The facility explains how staff and volunteers will integrate the music into the daily care that the patients receive and then invite family members to participate so that the patients can relive memories of road trips, caroling, or dancing in the kitchen together.

For Boike, family connection remains important in all aspects of Alzheimer’s, from assisting with care to understanding the disease itself. When Boike’s uncle received a diagnosis of frontotemporal lobe dementia, Boike noticed a lack of literature available to the public about Alzheimer’s other than what the Alzheimer’s Association has published. The lack of information and the overwhelming negativity surrounding the disease often paralyzes family members when a loved one receives an Alzheimer’s diagnosis.

“That leads to a perception of Alzheimer’s disease as a tragedy that robs a person of their identity and their place in the world. We often shuffle these individuals to the side, and blame the fact that there is no cure for the disease, without really looking into all the options. We need to do more for these patients so that they do not have to spend 10 years of their lives feeling alone.”

To combat the lack of information and increase awareness of effective programs like the one at Warwick Forest, Boike reads scientific articles about Alzheimer’s and breaks them down into digestible information.
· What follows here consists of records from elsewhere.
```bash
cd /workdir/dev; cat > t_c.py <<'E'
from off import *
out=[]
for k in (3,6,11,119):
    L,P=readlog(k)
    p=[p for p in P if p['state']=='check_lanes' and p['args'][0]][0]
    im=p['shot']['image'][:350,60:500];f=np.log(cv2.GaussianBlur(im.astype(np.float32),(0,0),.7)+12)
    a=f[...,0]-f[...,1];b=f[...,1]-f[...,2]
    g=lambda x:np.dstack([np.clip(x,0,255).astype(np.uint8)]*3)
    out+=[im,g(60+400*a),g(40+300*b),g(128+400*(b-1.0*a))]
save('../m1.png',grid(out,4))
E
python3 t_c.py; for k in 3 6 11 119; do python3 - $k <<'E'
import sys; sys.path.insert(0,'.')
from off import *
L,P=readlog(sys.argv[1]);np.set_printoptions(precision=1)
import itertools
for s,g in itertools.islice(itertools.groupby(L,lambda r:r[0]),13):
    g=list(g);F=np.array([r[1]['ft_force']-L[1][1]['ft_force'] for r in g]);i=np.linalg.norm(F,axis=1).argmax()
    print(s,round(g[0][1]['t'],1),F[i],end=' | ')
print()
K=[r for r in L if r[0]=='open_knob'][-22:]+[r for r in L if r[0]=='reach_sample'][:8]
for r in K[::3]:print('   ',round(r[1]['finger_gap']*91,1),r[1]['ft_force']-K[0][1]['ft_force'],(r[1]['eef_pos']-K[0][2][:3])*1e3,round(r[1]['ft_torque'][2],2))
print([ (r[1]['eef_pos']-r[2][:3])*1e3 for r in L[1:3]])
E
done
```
She is in the process of creating a blog geared toward those who have just received a diagnosis.

“You don’t have to have been involved in research to understand basic science,” she says, “and I think that there’s a lot more that we can do for people who have been diagnosed, and one of them is like giving them the science resources to understand the disease for themselves.”

This desire to understand the disease itself fits into Boike’s lab work with Professor Landino. The research Boike focuses on in Professor Landino’s lab characterizes how proteins involved in energy production are affected by Alzheimer’s specific conditions.

“Someone just really needs to do it,” says Boike of the work she’s helping conduct at William & Mary.

Boike’s brand of compassion for the individuals and family members who have received an Alzheimer’s diagnosis goes beyond sympathy. Her compassion enables her to use her talents to both help those in assisted-living facilities and their families in understanding the disease. William & Mary has enabled her to share these talents with others.

“Without Dr. Sher, who introduced me to Dr. Gasink, I wouldn’t have been able to get involved at all — at least in the facility where I am now,” Boike says of the advisor who put her in touch with the geriatrician at Warwick Forest.

“It’s really cool because now all of us [Boike, Dr. Sher, and Warwick Forest’s geriatrician] are basically all friends,” Boike says.

In addition to the connections and moral support, Boike has received financial backing from the campus community as well. United Against Inequities in Disease, a campus organization that focuses on local and national public health issues, has helped raise money for the iPods that the program requires, and members of the club have gone with Boike to volunteer at Warwick Forest. Through the Office of Community Engagement, Boike has received about $5,000 to help her pursue her project.

“It’s been super awesome in terms of the support that I’ve received from W&M,” she says. “I definitely don’t think that this project would’ve been so extensive had it not been for all of the funding that I got from the school and all the people who helped.”